If you think grants above the $1M tier are valuable, please consider donating to us! If we do not receive more money soon, we will have to increase our bar again, resulting in a quite suboptimal (by my lights) misallocation of longtermist resources.
This post was written by Linch Zhang and Caleb Parikh, with considerable help from Daniel Eth. Thanks to Lizka Vaintrob, Nuño Sempere, Amber Dawn and GPT-4 for helpful feedback and suggestions.
Appendix A: Donation smoothing/saving
The LTFF saves money/smooths donations on the timescale of months (e.g. if we have unexpectedly high donations in August, we might want to ‘smooth out’ our grantmaking so that we award similar amounts in September, October, etc). However, we generally do not attempt to smooth donations on the timescale of years. That is, if we receive an unexpectedly high windfall in 2023, we would not by default plan to “save up” donations for future years. Instead, we may aim both to more aggressively solicit grant applications, and also to lower the bar for funding. Similarly, if we receive unexpectedly little in donations, we will likely raise the bar for funding and/or refer grant applicants to other donors.
This is in contrast to Open Philanthropy, which tries to optimize for making the best grants over the timescale of decades, and the Patient Philanthropy Fund, which tries to optimize for making the best grants over the timescale of centuries.
There are several considerations in favor of not attempting to do too much donation smoothing:
We are not experts on the question of longtermist funding over time, and aren’t trying to be. This question is arguably best decided by the surrounding community and ecosystem, and for donors to decide to donate to us when they believe (roughly) that we are a better usage of marginal funds than other options, at whatever level of desired spending.
We don’t and probably can’t make aggressive investment choices. Having unused donation money in our bank accounts is likely costly compared to individuals and large foundations holding the money, who can opt to make better and riskier investment choices than we’re able to.

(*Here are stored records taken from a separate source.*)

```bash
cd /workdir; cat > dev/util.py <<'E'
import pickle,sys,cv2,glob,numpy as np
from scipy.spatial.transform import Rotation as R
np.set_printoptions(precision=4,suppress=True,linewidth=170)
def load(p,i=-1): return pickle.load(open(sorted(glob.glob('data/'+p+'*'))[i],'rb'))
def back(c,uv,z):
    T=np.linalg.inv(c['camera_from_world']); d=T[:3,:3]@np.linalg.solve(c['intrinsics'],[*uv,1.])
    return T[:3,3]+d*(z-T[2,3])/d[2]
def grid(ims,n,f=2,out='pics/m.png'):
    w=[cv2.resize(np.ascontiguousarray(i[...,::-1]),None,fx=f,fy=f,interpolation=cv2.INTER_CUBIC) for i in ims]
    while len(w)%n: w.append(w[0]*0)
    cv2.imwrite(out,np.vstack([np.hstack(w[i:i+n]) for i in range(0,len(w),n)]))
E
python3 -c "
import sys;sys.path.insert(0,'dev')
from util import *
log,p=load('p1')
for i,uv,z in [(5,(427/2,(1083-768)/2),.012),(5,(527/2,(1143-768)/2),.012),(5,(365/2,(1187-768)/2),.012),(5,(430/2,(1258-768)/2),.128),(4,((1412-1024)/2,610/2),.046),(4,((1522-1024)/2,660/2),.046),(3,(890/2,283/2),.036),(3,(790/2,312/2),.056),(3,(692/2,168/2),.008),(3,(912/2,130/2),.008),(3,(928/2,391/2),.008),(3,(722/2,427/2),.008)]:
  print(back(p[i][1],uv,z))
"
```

The donor community has in the past been opposed to funds not disbursing money. E.g. “slow grant disbursement” was a recurring problem on CEA’s Mistakes page.
However, this policy is not set in stone. If donors or the community have strong opinions, we welcome engagement here!
See this appendix in the payout report for how we set grant and stipend amounts.
Note that this grant would be controversial within the fund at a $100k funding bar, as some fund managers and advisers would say we shouldn’t fund any biosecurity grants at that level of funding.